While on the subject of people who I wanted to stab in the face with a corkscrew, I was also forced to work for about 3 hours, and share my tips with a guy who said he was a bartender for 10 years... I'm pretty fucking sure that was a lie. How do I know?
  • The bitch didn't look a day over 23... but since I didn't card him it's possible, though not probable that he was old enough to have tended a bar for 10 years.
  • The bitch did not know how to pour a beer into a glass... In fact after watching him pour two beers which ended up being all foam because of the way they were poured, I told him I would pour ALL the beer from then on out, because he sucked at it. (Now those of you who have actually worked with me in a professional setting know that up until a certian point, I make every effort to put things politely when dealing with others... I reached that point with him and did in fact actually say "NO! Get away from the beer cooler. I'm pouring the beer because YOU SUCK AT IT!" I was actually forced to tell him in those exact words.)
  • When someone asked for a bloody mary and he started to make it, he started by pouring Dewar's Scotch into it. When I asked him what he was making, and he told me "That guy wanted a bloody mary" I told him, "No, a bloody mary is a vodka drink" so what did he do? He reached for the Bacardi and poured it in on top of the Dewar's. It was about that time that I told him to go sit at the end of the bar and fill cups with ice because he was no longer allowed to touch the bottles.
  • During a lull in business I asked him if he was actually trained as a bartender, or if he was just learning as he went along. It was at this point he told me that he'd been a bartender for 10 years. (I think he meant that he'd been dreaming of being a bartender for 10 years but had never in fact seen a proper drink poured.)

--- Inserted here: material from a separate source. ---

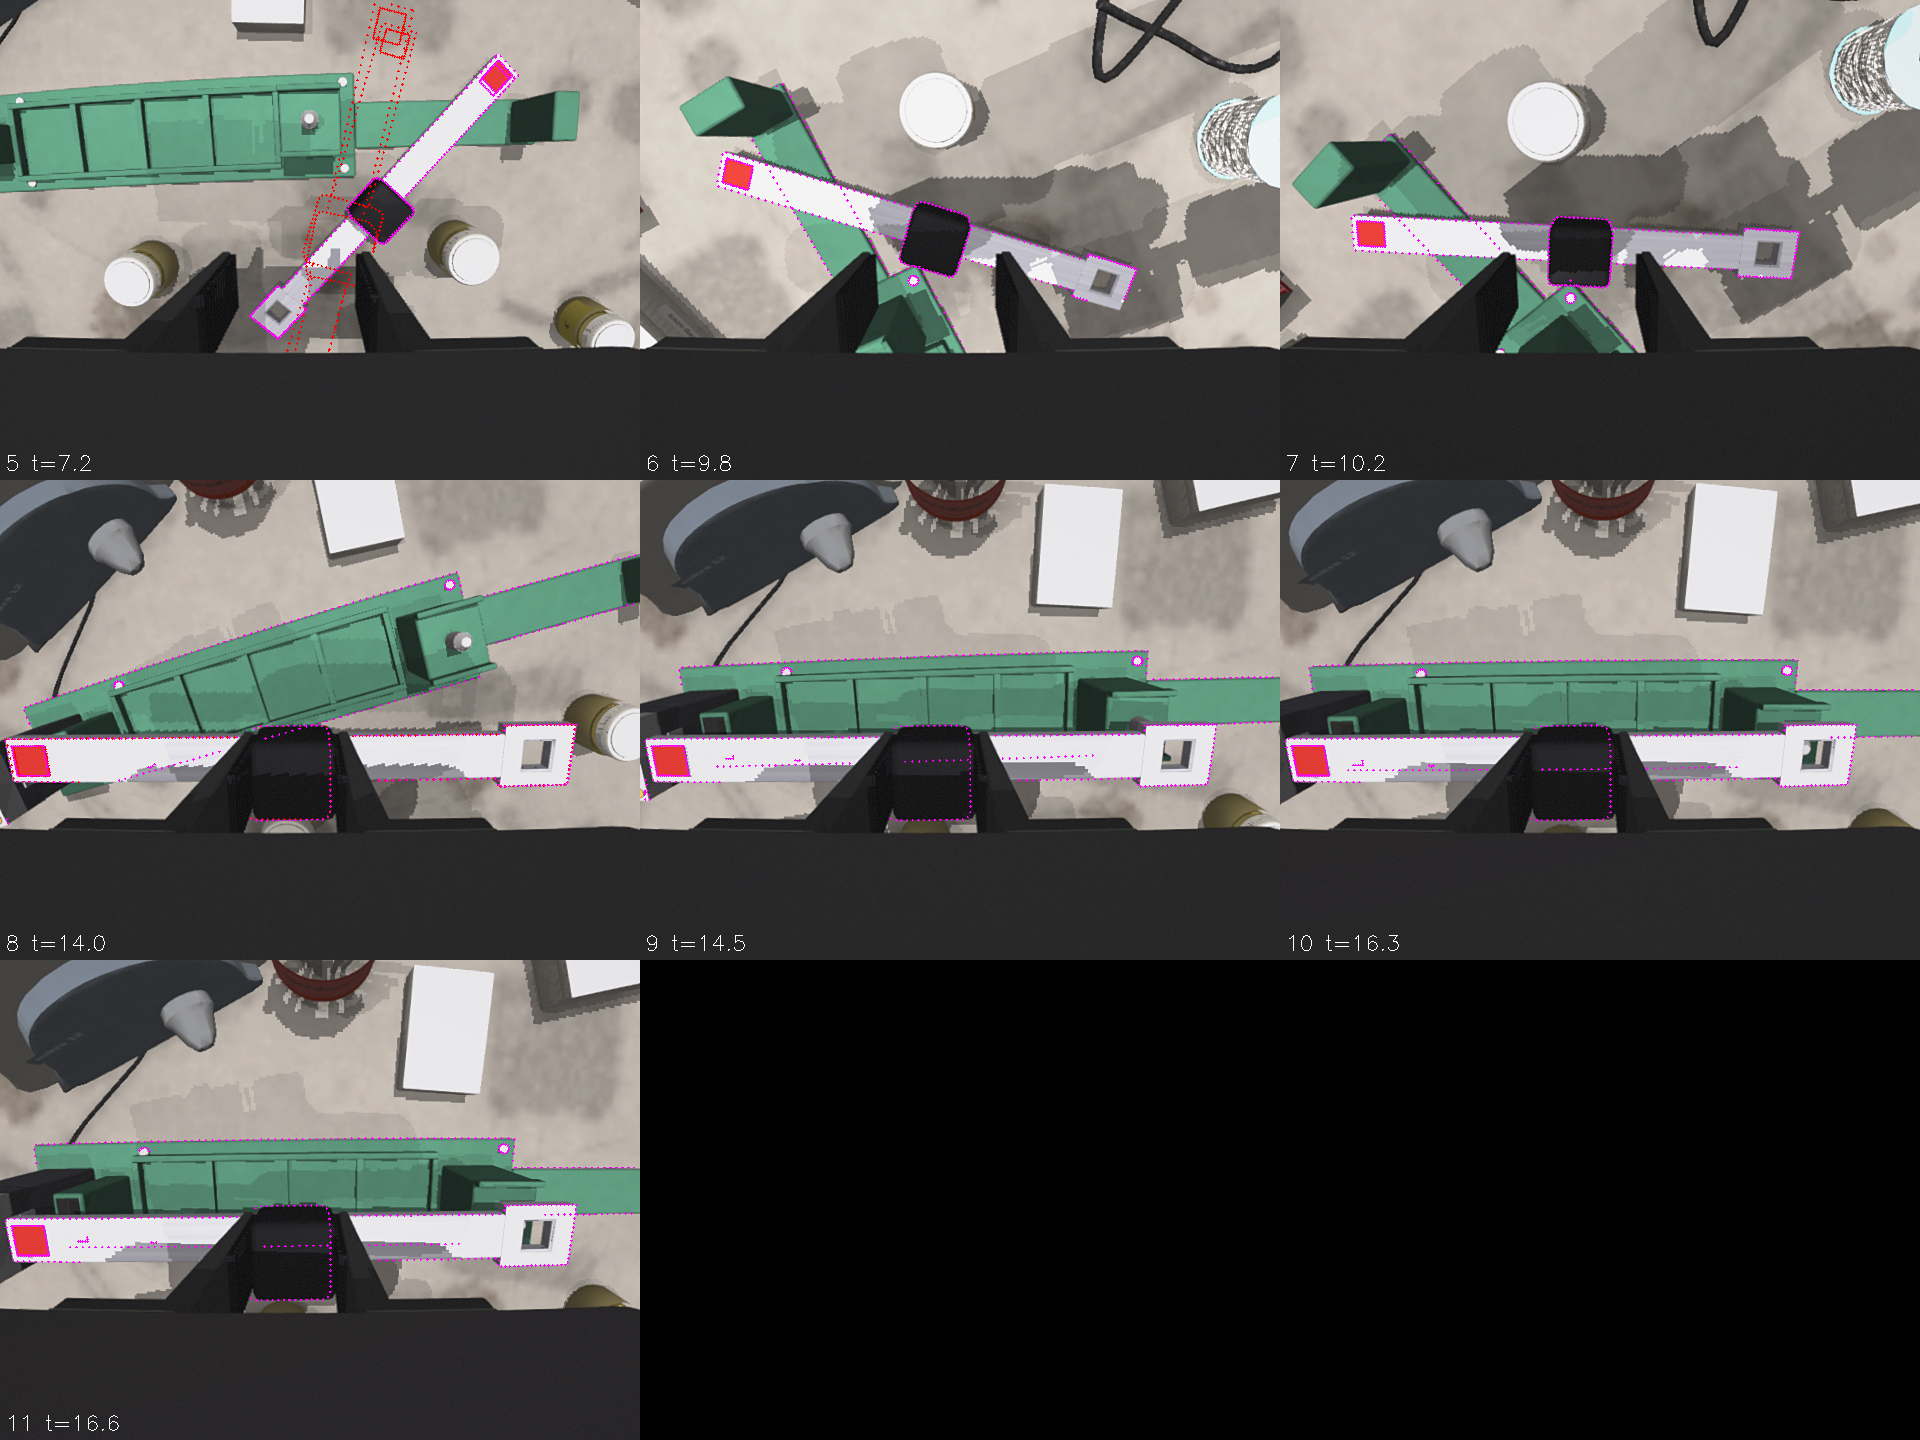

  • When the night ended and the guy left, the other guy I was working with looked at me and said "Who was that guy, and was it just me, or was he AWFUL?" I responded "No, he really WAS AWFUL, and he told me that he's been a bartender for 10 years..." The other bartender just laughed at that statement.
Ok, so now that I've gotten all that out of my system I'll talk to you kids later.


Meljoy, J-Dubs, I am very sorry I couldn't go out with you on Saturday, but as you can see I had my hands full all weekend, and as such I was pretty damned exhausted. We'll go out soon, I promise!!!